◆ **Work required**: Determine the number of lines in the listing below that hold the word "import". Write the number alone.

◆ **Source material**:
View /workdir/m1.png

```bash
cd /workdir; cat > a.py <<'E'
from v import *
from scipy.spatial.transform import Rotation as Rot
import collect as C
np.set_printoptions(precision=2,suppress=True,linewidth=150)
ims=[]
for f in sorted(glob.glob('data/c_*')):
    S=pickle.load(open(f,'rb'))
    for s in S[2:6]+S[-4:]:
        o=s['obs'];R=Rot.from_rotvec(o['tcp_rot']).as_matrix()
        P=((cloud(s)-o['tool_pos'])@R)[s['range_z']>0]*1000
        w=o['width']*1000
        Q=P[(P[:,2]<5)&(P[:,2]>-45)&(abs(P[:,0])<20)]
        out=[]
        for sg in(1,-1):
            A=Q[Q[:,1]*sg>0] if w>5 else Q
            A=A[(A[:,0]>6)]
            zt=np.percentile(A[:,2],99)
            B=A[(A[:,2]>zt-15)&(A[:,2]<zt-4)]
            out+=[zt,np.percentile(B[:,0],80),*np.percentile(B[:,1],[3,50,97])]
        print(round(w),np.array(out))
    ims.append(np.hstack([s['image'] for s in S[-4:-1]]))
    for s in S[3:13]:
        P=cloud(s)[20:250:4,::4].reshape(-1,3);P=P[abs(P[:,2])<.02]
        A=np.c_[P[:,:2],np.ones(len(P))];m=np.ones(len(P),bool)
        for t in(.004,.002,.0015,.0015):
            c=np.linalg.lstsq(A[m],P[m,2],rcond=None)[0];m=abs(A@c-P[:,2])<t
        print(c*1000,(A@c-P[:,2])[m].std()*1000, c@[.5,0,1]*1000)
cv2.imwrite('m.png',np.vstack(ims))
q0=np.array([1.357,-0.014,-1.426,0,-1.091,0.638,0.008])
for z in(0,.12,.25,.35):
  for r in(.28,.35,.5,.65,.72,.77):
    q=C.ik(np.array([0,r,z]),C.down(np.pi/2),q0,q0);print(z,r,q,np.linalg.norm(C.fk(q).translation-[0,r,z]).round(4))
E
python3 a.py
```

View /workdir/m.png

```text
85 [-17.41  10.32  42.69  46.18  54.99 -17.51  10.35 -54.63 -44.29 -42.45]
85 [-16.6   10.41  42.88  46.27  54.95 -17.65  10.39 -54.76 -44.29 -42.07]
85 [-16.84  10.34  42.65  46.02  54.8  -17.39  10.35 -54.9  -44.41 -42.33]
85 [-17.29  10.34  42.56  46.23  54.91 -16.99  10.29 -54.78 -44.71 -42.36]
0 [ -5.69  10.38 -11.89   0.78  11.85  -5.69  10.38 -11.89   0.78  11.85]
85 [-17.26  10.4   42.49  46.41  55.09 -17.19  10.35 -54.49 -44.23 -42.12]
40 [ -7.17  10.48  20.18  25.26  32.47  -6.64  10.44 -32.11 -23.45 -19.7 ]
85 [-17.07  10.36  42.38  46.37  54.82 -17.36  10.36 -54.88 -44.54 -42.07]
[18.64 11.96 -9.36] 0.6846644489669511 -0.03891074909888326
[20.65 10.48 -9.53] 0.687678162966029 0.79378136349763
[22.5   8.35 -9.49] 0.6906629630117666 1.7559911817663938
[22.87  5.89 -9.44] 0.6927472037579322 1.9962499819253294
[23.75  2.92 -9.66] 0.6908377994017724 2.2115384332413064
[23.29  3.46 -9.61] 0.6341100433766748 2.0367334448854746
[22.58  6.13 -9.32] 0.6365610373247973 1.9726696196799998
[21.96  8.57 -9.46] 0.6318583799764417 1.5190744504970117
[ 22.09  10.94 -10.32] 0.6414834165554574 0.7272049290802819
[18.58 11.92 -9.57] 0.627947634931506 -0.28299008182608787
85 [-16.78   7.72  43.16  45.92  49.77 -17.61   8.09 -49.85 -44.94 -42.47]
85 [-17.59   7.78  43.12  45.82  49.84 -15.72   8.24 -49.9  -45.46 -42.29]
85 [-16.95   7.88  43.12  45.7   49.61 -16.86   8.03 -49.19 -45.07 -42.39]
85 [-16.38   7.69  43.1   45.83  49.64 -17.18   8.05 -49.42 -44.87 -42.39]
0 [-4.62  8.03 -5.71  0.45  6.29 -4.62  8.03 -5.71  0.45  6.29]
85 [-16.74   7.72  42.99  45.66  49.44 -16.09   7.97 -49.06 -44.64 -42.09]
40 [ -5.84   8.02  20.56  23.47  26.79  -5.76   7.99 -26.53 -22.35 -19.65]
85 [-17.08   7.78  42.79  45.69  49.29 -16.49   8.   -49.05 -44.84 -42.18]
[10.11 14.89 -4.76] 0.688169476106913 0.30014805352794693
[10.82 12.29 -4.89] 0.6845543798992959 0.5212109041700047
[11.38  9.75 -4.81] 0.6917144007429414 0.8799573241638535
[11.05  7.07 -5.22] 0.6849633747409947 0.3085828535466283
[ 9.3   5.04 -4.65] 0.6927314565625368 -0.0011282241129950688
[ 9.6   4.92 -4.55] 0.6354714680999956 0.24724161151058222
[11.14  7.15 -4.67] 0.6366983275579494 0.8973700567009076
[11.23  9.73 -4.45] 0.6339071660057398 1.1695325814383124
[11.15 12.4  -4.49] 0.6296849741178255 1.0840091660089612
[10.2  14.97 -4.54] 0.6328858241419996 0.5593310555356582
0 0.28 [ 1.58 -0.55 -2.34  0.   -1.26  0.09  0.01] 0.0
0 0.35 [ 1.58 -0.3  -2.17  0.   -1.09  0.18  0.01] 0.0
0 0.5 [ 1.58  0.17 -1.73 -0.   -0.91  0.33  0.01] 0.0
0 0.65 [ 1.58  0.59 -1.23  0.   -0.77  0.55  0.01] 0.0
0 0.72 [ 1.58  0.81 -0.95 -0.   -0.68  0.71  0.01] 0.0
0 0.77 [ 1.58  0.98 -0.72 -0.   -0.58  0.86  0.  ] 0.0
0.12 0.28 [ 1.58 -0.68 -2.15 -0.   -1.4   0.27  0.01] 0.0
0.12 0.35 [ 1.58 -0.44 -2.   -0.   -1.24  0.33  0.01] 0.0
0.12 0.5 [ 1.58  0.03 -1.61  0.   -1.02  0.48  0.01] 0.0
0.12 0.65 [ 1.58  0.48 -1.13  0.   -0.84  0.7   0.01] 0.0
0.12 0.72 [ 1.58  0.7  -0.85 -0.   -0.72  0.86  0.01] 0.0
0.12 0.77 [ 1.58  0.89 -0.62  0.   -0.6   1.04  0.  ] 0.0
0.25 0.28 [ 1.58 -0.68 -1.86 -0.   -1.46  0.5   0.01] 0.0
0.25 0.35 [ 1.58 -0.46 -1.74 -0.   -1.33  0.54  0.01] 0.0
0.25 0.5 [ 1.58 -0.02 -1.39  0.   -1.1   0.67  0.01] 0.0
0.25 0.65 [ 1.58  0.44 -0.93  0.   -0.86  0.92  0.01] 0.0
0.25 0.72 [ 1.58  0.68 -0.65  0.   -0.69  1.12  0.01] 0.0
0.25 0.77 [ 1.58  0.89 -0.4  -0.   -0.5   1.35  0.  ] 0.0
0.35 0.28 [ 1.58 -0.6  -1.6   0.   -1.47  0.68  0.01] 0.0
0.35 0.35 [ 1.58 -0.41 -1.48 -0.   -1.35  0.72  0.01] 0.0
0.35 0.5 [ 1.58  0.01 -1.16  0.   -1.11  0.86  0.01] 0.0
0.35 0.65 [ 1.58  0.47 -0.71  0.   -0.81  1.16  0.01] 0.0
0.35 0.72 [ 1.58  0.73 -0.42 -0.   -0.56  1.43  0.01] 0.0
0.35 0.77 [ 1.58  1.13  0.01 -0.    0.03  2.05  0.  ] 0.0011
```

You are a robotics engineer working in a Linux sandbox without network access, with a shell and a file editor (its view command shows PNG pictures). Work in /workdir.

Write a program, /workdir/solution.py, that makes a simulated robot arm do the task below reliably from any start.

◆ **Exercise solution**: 3